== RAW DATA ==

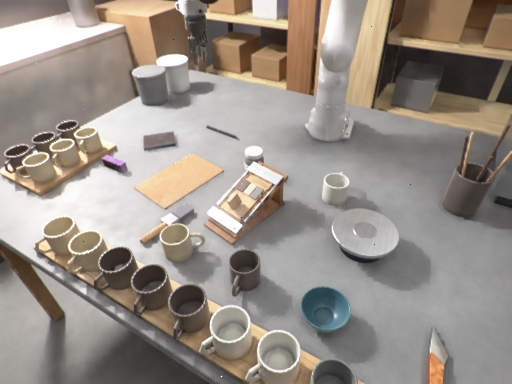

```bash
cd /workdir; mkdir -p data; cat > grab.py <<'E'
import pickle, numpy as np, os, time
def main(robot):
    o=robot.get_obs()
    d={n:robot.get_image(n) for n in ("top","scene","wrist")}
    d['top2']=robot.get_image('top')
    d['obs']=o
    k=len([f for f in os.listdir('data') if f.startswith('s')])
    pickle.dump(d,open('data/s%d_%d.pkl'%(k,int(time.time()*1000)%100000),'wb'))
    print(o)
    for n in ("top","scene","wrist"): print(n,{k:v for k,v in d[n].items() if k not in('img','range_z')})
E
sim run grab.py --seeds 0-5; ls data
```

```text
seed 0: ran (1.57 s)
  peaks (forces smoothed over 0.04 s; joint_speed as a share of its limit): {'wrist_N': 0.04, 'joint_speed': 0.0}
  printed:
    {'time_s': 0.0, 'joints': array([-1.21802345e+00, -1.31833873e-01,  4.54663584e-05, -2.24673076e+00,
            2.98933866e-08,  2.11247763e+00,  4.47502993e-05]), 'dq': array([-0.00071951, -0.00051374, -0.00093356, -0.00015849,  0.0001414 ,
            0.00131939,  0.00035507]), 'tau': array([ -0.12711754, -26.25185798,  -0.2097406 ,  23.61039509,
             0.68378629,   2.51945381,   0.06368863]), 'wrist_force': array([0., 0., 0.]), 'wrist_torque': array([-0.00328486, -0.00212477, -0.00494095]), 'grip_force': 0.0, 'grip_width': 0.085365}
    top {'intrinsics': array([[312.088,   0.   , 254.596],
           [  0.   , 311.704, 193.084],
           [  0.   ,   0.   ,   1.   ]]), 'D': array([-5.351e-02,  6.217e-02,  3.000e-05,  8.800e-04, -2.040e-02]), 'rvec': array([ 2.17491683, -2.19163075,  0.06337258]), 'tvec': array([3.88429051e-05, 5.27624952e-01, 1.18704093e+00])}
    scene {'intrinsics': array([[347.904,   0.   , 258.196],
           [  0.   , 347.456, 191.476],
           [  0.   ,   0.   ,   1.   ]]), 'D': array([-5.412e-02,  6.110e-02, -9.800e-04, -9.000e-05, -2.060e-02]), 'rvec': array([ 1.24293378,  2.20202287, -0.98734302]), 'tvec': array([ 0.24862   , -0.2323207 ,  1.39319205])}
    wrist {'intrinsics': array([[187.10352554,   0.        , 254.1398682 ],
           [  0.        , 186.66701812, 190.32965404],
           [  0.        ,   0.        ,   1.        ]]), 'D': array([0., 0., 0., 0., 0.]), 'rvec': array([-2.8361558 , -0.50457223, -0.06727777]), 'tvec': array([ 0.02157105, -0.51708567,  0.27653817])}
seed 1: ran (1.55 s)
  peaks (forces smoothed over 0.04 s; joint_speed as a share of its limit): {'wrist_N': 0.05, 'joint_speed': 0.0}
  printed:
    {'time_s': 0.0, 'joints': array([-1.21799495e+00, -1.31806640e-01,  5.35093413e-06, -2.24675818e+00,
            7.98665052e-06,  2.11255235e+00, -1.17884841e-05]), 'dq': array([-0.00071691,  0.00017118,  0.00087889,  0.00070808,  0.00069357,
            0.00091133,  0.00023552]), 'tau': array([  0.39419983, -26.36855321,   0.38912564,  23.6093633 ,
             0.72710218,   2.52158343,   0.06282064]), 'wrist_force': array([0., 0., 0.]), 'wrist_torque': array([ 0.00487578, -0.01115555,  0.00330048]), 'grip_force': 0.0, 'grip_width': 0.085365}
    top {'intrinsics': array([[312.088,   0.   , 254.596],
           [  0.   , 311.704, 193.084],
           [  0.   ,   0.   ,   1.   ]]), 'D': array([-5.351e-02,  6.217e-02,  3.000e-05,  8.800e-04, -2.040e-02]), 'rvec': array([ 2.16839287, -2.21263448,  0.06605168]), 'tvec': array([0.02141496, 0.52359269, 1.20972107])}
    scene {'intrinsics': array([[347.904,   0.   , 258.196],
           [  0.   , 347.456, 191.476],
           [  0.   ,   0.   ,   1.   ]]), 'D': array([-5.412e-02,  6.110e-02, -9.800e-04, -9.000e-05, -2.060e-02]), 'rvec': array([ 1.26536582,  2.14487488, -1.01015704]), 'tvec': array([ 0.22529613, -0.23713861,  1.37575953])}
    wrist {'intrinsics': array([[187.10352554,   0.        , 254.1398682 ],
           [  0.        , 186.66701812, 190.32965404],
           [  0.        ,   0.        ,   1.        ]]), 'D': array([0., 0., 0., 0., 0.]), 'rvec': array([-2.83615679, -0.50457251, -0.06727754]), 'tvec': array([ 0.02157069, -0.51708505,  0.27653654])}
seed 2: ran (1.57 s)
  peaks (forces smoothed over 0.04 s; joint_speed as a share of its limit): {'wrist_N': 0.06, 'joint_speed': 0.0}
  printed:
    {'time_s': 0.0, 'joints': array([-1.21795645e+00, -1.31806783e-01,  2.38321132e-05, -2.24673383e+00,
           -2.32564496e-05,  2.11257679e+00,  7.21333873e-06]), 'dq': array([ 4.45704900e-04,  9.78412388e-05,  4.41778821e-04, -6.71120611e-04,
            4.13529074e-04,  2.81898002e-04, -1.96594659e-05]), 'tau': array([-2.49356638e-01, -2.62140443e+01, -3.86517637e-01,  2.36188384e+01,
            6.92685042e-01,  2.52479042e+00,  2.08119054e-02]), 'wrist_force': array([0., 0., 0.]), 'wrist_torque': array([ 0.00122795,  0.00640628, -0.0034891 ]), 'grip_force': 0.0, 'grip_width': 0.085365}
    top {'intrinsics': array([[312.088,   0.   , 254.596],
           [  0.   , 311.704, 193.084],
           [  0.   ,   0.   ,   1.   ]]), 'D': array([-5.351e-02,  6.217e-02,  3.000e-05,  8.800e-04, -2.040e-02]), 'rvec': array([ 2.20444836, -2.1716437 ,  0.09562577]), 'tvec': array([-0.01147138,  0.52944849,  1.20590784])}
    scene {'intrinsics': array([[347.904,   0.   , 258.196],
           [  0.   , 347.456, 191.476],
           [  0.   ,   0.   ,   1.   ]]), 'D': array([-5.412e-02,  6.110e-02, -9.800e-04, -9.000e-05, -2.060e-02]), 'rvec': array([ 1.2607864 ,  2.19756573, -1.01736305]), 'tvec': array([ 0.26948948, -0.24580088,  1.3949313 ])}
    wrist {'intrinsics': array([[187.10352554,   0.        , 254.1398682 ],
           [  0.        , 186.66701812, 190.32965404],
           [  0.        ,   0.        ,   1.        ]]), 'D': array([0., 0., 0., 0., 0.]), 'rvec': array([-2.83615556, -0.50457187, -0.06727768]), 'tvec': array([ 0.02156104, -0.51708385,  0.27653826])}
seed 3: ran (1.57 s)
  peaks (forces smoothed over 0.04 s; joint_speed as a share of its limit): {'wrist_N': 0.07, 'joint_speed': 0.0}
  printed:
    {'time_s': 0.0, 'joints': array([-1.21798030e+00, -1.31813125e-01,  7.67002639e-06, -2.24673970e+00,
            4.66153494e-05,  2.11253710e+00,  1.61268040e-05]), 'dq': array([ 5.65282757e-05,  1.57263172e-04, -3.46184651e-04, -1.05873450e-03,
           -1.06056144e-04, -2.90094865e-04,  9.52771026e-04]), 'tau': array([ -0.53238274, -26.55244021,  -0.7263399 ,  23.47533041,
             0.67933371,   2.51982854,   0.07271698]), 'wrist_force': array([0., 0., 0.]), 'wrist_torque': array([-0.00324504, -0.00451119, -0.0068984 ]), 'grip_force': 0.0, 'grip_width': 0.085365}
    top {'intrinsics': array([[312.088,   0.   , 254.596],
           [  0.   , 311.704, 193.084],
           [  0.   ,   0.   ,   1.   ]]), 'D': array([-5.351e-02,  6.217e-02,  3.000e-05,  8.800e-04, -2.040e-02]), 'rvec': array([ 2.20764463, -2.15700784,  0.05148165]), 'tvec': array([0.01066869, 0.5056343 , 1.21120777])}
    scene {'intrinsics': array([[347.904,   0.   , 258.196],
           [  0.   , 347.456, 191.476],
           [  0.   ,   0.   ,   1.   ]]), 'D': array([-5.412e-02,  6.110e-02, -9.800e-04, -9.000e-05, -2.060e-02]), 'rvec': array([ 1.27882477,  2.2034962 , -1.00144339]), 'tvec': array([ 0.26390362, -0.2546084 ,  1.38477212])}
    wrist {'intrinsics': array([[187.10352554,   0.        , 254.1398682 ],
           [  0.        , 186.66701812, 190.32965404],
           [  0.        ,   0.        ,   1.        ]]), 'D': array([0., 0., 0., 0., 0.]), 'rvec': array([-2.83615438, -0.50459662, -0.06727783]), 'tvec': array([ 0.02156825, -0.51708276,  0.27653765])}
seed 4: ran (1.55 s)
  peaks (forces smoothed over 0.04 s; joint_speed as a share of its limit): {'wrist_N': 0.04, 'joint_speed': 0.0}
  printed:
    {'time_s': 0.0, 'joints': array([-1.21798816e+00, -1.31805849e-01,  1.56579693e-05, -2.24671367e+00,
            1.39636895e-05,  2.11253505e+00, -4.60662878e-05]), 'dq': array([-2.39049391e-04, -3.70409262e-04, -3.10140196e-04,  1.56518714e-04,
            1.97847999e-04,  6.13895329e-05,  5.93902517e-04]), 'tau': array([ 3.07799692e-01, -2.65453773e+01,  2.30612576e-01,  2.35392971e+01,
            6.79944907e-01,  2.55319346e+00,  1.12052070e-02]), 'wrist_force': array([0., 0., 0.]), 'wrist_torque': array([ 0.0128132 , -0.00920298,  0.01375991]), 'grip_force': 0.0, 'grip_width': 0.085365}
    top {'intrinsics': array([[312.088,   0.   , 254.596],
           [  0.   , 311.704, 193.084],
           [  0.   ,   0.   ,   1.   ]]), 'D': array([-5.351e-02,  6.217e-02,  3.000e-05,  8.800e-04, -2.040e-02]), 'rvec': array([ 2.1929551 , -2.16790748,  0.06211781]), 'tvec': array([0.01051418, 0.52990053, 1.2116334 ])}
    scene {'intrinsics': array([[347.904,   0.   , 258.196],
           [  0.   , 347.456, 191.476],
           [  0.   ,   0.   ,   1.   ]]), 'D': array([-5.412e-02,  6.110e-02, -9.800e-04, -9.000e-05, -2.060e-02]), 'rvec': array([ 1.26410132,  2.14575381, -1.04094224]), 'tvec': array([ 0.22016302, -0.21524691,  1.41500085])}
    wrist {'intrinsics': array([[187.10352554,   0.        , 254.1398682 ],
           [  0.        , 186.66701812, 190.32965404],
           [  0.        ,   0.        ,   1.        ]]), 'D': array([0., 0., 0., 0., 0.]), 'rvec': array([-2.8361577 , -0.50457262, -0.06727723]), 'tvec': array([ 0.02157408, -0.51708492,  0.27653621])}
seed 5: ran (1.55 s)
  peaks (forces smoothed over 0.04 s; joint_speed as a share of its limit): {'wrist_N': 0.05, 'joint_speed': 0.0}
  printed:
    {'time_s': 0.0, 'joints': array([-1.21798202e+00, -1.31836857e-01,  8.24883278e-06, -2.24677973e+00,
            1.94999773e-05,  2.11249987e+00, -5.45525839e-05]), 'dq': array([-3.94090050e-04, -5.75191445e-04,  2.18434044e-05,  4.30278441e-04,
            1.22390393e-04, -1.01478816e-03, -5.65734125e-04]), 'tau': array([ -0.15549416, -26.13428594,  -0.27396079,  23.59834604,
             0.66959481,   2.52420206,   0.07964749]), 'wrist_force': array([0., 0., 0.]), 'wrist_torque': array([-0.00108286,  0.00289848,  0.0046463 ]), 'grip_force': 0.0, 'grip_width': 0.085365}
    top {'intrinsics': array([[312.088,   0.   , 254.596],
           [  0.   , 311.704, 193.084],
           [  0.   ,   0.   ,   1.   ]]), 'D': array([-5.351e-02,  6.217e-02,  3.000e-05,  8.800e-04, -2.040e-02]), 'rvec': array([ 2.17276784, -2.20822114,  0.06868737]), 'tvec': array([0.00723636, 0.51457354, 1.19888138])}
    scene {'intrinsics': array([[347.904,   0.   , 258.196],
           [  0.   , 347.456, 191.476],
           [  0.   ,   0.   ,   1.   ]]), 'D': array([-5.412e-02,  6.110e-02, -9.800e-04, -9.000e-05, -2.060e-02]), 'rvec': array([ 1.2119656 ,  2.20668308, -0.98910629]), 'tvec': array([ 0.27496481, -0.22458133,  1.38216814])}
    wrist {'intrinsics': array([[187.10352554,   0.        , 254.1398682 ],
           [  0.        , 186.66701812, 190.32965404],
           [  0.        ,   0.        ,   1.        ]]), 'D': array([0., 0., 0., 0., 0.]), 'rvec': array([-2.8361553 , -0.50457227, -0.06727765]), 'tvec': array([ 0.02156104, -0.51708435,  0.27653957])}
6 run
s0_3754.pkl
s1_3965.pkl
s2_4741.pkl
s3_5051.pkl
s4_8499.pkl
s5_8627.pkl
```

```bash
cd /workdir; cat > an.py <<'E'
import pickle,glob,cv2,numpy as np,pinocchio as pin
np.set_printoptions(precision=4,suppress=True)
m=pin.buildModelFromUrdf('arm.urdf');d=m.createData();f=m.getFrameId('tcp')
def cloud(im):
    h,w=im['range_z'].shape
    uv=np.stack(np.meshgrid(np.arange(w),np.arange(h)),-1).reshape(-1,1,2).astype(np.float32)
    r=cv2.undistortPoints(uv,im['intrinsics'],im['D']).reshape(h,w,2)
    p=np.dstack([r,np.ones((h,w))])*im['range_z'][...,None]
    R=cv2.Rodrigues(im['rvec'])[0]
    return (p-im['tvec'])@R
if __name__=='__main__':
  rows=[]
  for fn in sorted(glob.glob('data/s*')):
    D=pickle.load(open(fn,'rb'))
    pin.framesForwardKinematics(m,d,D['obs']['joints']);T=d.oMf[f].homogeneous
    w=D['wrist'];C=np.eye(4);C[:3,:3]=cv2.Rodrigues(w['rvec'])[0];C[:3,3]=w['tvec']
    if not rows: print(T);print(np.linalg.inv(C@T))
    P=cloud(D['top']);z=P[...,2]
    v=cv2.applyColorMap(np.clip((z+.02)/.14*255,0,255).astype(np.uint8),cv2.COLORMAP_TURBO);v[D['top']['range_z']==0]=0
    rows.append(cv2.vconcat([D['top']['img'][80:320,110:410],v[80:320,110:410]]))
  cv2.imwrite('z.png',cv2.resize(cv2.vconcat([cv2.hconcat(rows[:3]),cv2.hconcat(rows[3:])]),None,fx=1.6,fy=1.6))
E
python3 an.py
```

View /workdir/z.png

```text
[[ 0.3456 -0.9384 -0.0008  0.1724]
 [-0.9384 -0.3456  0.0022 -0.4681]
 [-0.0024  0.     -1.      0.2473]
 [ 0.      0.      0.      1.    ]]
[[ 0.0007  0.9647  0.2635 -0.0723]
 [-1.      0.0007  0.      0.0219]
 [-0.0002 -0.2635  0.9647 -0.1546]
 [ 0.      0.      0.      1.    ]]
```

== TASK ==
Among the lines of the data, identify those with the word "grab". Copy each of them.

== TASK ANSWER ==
cd /workdir; mkdir -p data; cat > grab.py <<'E'
sim run grab.py --seeds 0-5; ls data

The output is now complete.